Les fauteuils du cirque sont d’une étroitesse jamais vue, sans doute ont-ils été conçus pour des spectateurs amputés des deux jambes. En plus de cet inconfort, le spectacle débute par les fauves. J’ai toujours eu en sainte horreur les numéros d’animaux !
Cinq lions entrent dans la cage en traînant la patte d’ennui, s’installent sur leur tabouret respectif ; le dompteur tente de faire passer leurs bâillements pour des rugissements muets mais en vain, au mieux les contraint-il à se dresser sur leur séant, les pattes avant dans une position saugrenue mais pas dénuée de grâce. Les bêtes enchaînent leurs tours fastidieux et leur lassitude me gagne, bienheureux assoupissement dans lequel je m’enfonce avec délice.
Et soudain, je suis réveillé par le cri de l’assistance. Sous nos yeux ébahis, un des lions, enfin délivré de son apathie, s’est jeté sur le pitoyable dompteur et l’a décapité d’un seul coup de gueule : comme la chose a été simple – quel dommage que le fauve n’y ait pas songé plus tôt ! Après le premier hurlement, un silence lourd s’abat sur la salle entière. Le corps de l’homme gît à terre ; beaucoup de sang doit s’échapper de son cou mis à nu mais comme le sol est tapissé d’un revêtement rouge (couleur, avec l’or, emblématique du cirque), l’écoulement passe presque inaperçu. On dirait que le dompteur, telle une autruche terrorisée par les prédateurs carnassiers, a enfoui sa tête dans le sol.

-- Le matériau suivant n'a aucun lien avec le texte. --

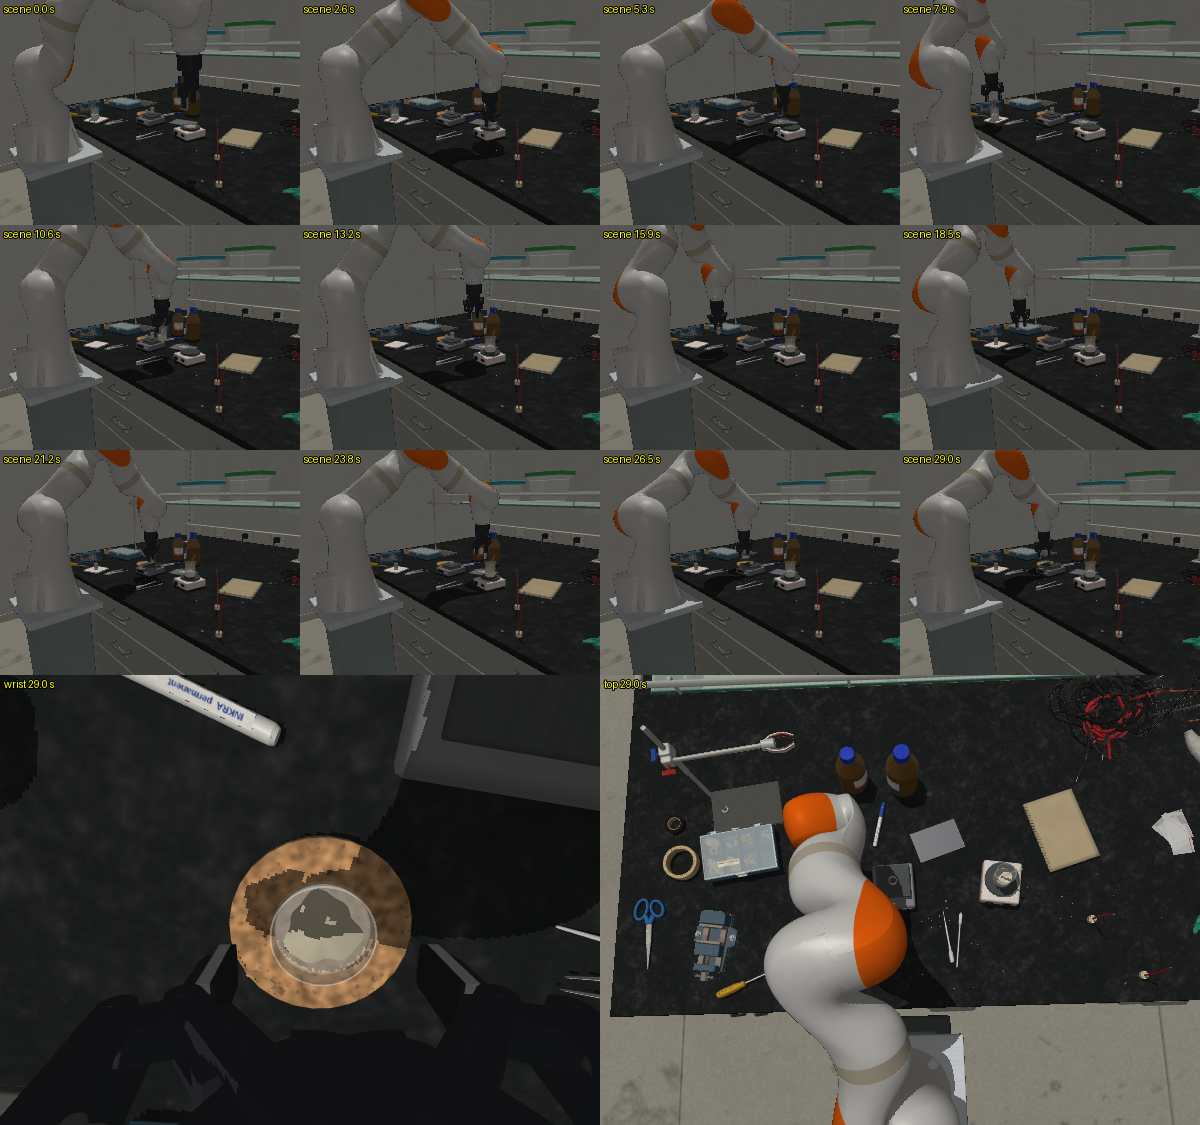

Puis, aussi subitement que le silence s’était établi, des applaudissements fusent, des hourras acclament le fauve enfin libéré de son joug, plusieurs personnes lancent leur chapeau en signe de gloire, les enfants laissent s’envoler leurs ballons d’hélium en hommage au maître félin. Le lion, digne et austère, grimpe sur le plus haut des tabourets et regarde son public, un sourire aux lèvres (au dire vrai, je ne sais pas si un lion peut réellement sourire, ni s’il possède même des lèvres, techniquement parlant).

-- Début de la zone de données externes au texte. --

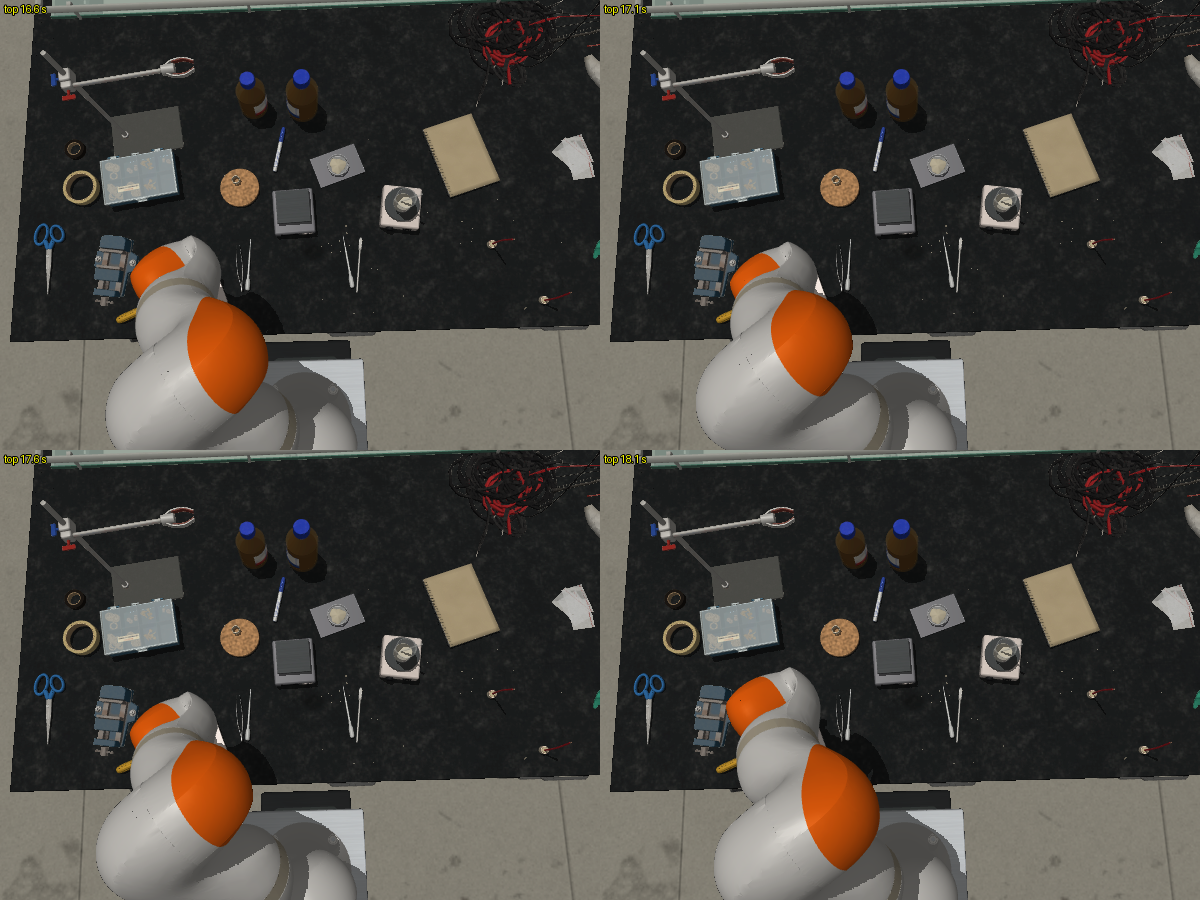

Et dans ce brouhaha épouvantable, la foule passe de l’ovation à l’action, les spectateurs des premiers rangs secouent vigoureusement les grilles de la cage centrale et, aux employés du cirque qui tentent de s’interposer, ils taillent des costumes et des oreilles en pointe. Finalement, une brèche est ouverte par laquelle les lions s’échappent, en file indienne, vers la sortie de l’édifice. Tout le peuple les suit, en liesse.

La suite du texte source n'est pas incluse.